De La Chevardière stresses the merits of Total’s French roots, noting that the company benefits from the country’s renowned engineering expertise — using “brains instead of steel” to control costs, he says — and a “very centralised and strict” process when it comes to appraising investment proposals.
For his part, Jason Kenney, an analyst at ING, considers Total “the most attractive flight-to-quality stock in the sector.” But this can be a double-edged sword, as investors pile into the stock and seem unwilling to part with it in great numbers. “You have to wonder who the marginal buyer will be, and who will sell them the shares,” he says. “It’s damned if you do, damned if you don’t.”
Charm Offensive
“There is very little oil in France, so for many years we have been chasing oil outside it,” says Patrick de La Chevardière, CFO of Total. Indeed, the Paris-based company’s first oil discovery was in Iraq in 1927. Throughout its history, one of the firm’s key strengths has been the “ability to enter into agreements with mostly everyone,” asserts the finance chief.
For example, Total was considered a “rank outsider” among the field of international suitors bidding for two minority stakes in the Shtokman project, a major gas field in Russia’s Barents Sea, recalls Neill Morton, an analyst at MF Global. But last year it emerged as state-controlled Gazprom’s first-choice partner, ending up with a stake marginally larger than StatoilHydro, which operates similar fields in neighbouring Norway. “It goes to show,” Morton says, “that behind the scenes Total can get things done.”
A third of Total’s upstream portfolio — the highest proportion among the majors — is subject to production-sharing agreements with host governments. This means that the operator shoulders the cost and risk of exploration in return for a share of the oil produced. Many say that these contracts are under threat, as governments seek to contract fixed-fee services directly from firms such as Halliburton and Schlumberger.
De La Chevardière insists that licence rights to reserves remain a key requirement for all contracts. “We can agree that the sharing goes down when the price goes up. But we always want a piece of the cake, even at $200 per barrel,” he says. This will test Total’s negotiating skills to the limit.

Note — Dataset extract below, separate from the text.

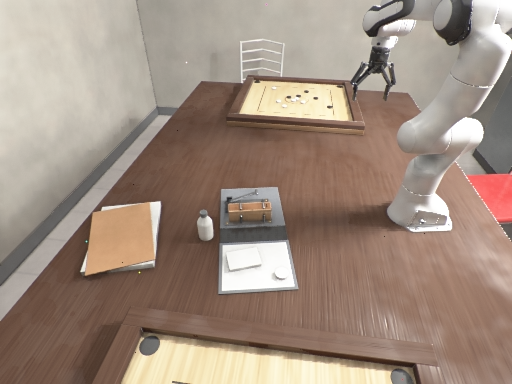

While few doubt the company’s formidable dealmaking skills, allegations of corruption are never far below the surface. Since taking over as CEO two years ago, Christophe de Margerie has been questioned in police custody as part of probes into alleged bribes in Iraq and Iran. Also, Total’s willingness to maintain business ties in Myanmar and Sudan does not endear it to some investors and activists. The company’s common defence includes assurances that contracts were signed “in accordance to applicable laws” at the time, and it highlights its “integrity guide” that provides workers with “meaningful, concrete” examples of its code of conduct. From the Extractive Industries Transparency Initiative to the United Nations Global Compact, Total is a member of most corruption-fighting campaigns, for what it’s worth. (See “More Than Words.”)
A quarter of Total’s employees work in countries at the bottom of Transparency International’s ranking of corruption perceptions. Oil is rarely found under Club Med resorts, de Margerie sometimes jokes, so the company must face the challenges of operating wherever resources are found.